Some of my descriptive passages in Dreams as I deal with Jane’s personal challenges are harrowing; they strike at the very heart of our fears of illness and disability, and even death, leading us to consciously face those possibilities while at the same time they perfectly mirror our equally profound inner needs and drives. In Dreams I’m presenting the account of Jane’s struggles with her “physical symptoms” in the clearest light I can manage. I’m also demanding the very best insight, an excellence of understanding, from each reader, even though it may not be easy to summon those qualities. But in my opinion they’re vital for understanding what the Seth material is all about.
I learned long ago that Jane’s great creative abilities are so intimately bound up with her personal challenges that they’re inseparable. Neither of us were ever interested in turning out a series of just “psychic books” per se, devoid of all of those human and intimate details that are piling up during our lifetimes, enriching the moments and the days, the weeks and the years, creating the seamless wholes of our lives. I also believe that in ordinary terms each living entity on earth employs such a process of enrichment, tailoring it for its unique, individual purposes. Obviously, in larger terms Jane and I believe that the earth—indeed, the universe itself—is alive.
I do feel that part of that enrichment involves a worldwide (and possibly universal) healing action, contributed to by each living form—that here on earth, at least, this vital force of our own creation sustains us in an unending grand synthesis of regeneration. Yet I haven’t read anything about this, at least put in just this way.

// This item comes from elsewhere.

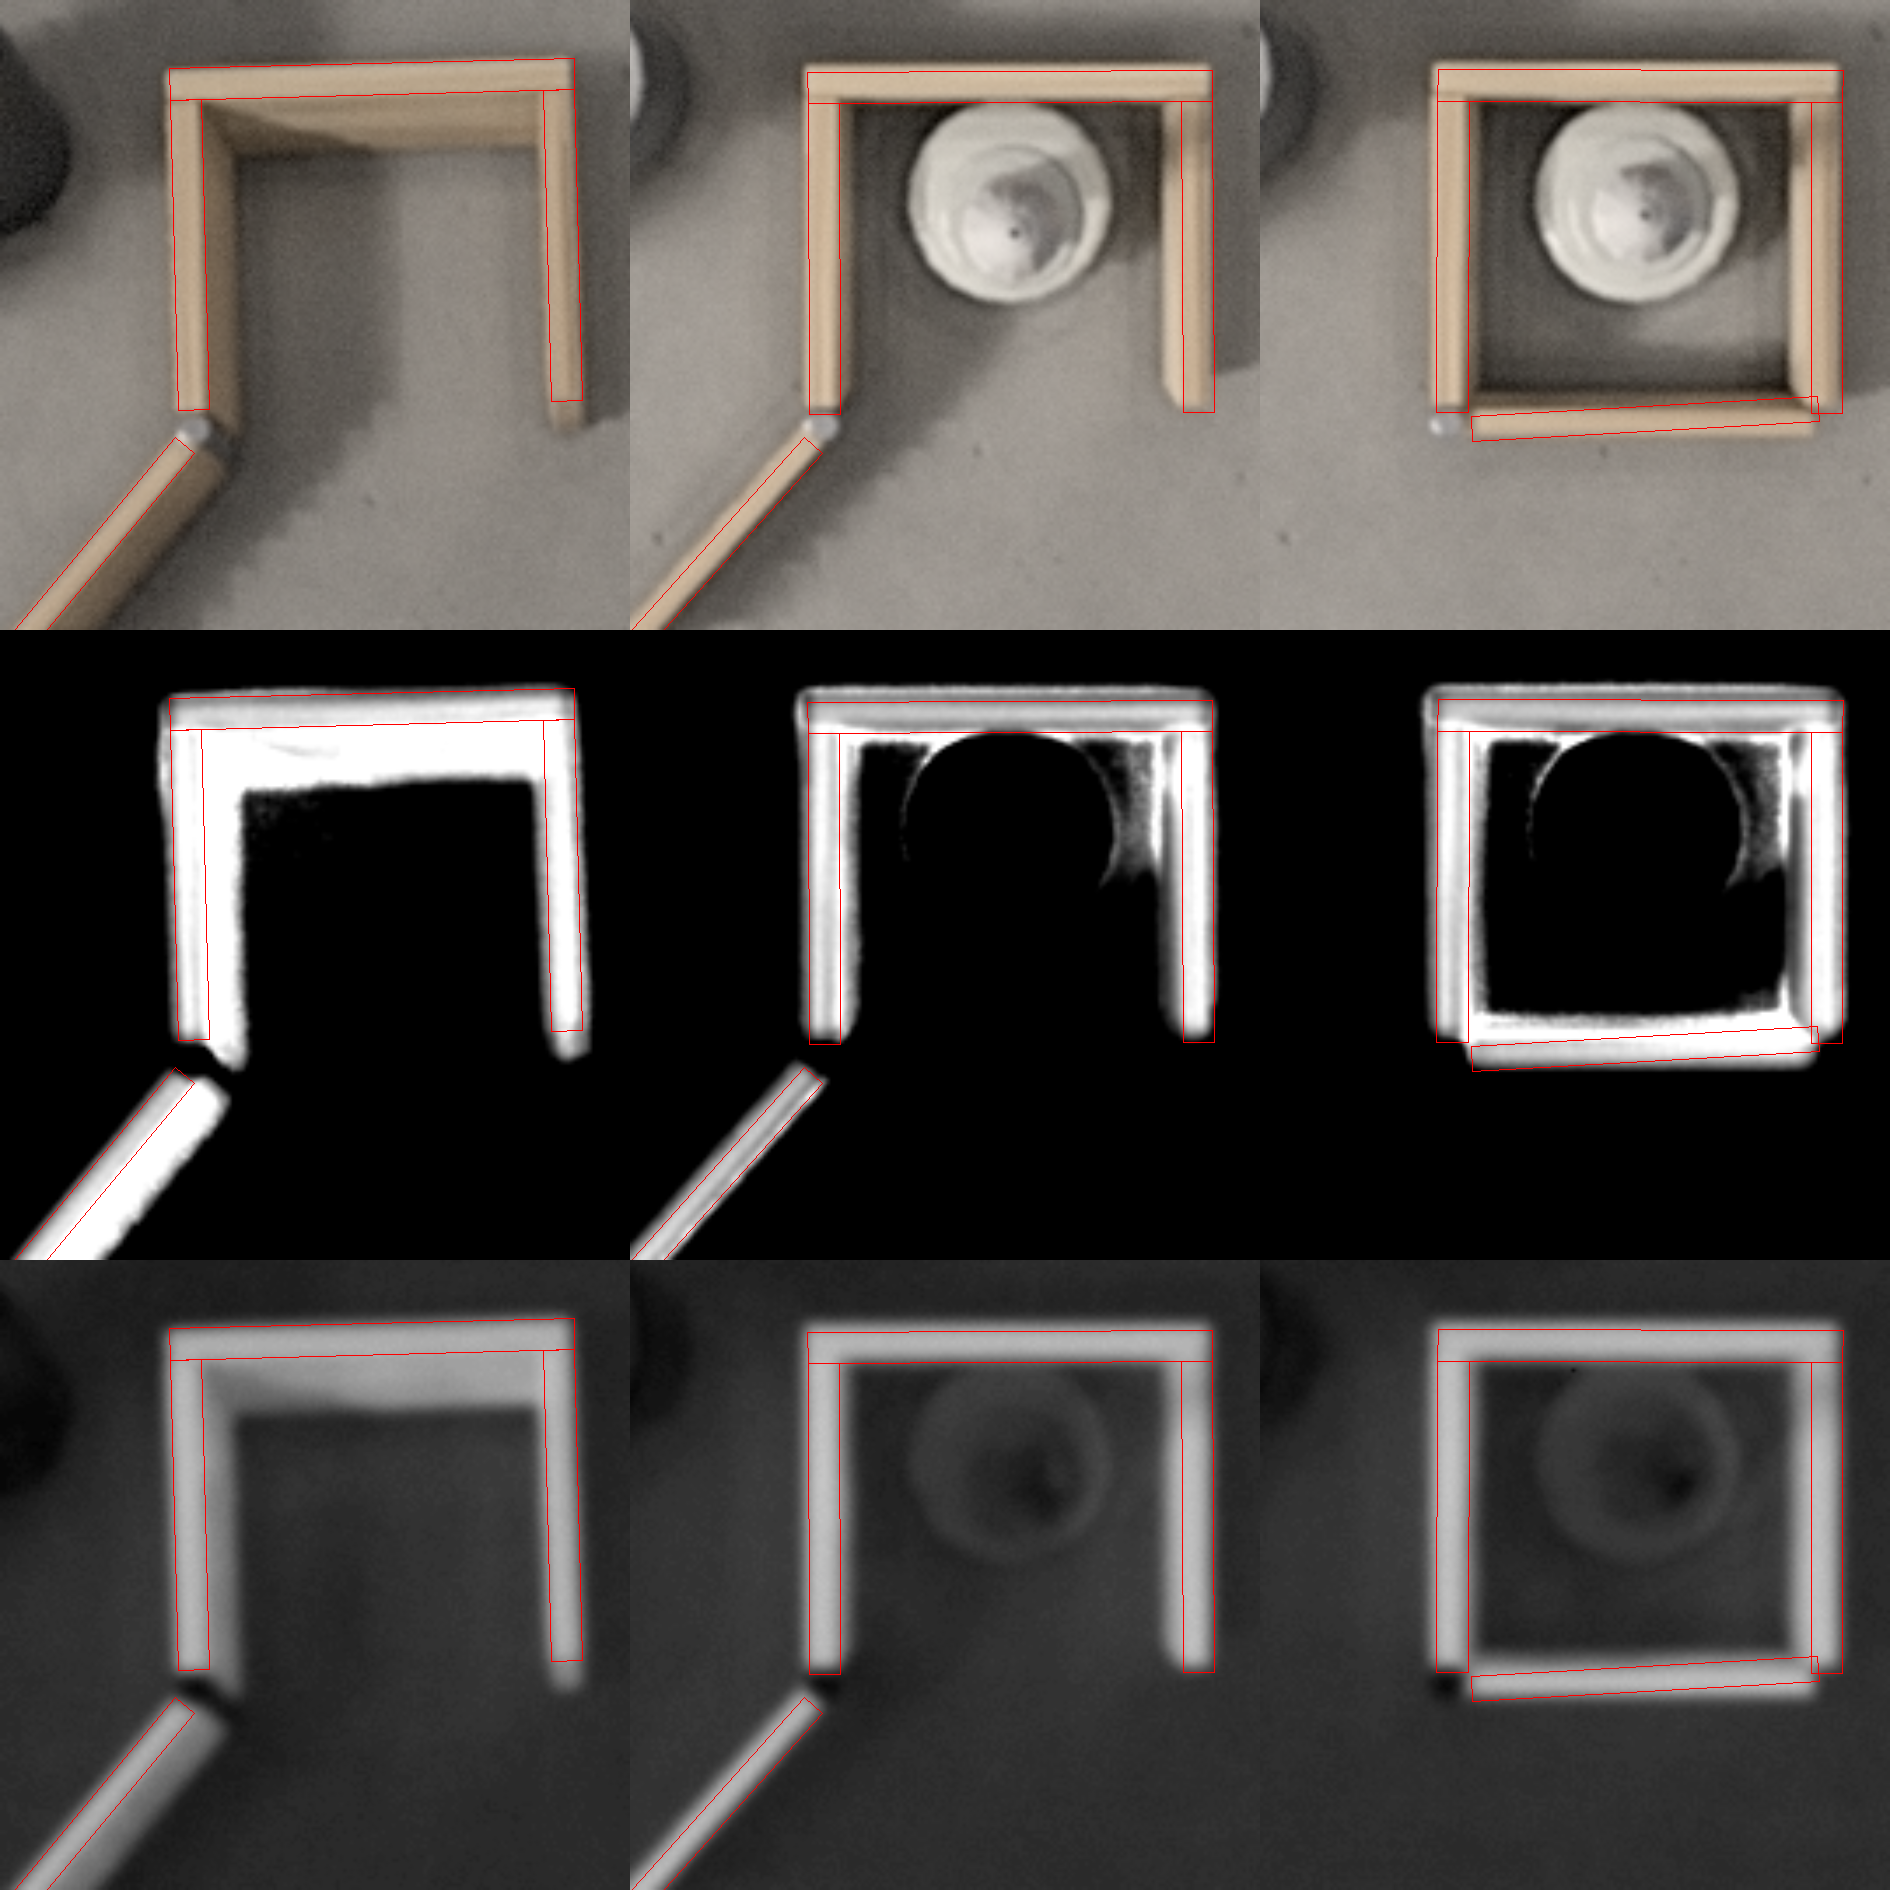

Our species should study the whole subject of global healing, so that it can use the knowledge gained to lead itself into new areas of thought and feeling.
In her own creative way, Jane is doing just this; her physical symptoms are the signposts of her personal struggle, and of mine, and of our joint incomplete knowledge. With her successes and failures Jane leads the way for many, even while she and I keep trying to learn more. Yet it’s an exceedingly lonely journey that my wife is taking, even with my help. The varieties of consciousness springing out of this global healing process must literally be without end—always creative, always forward looking.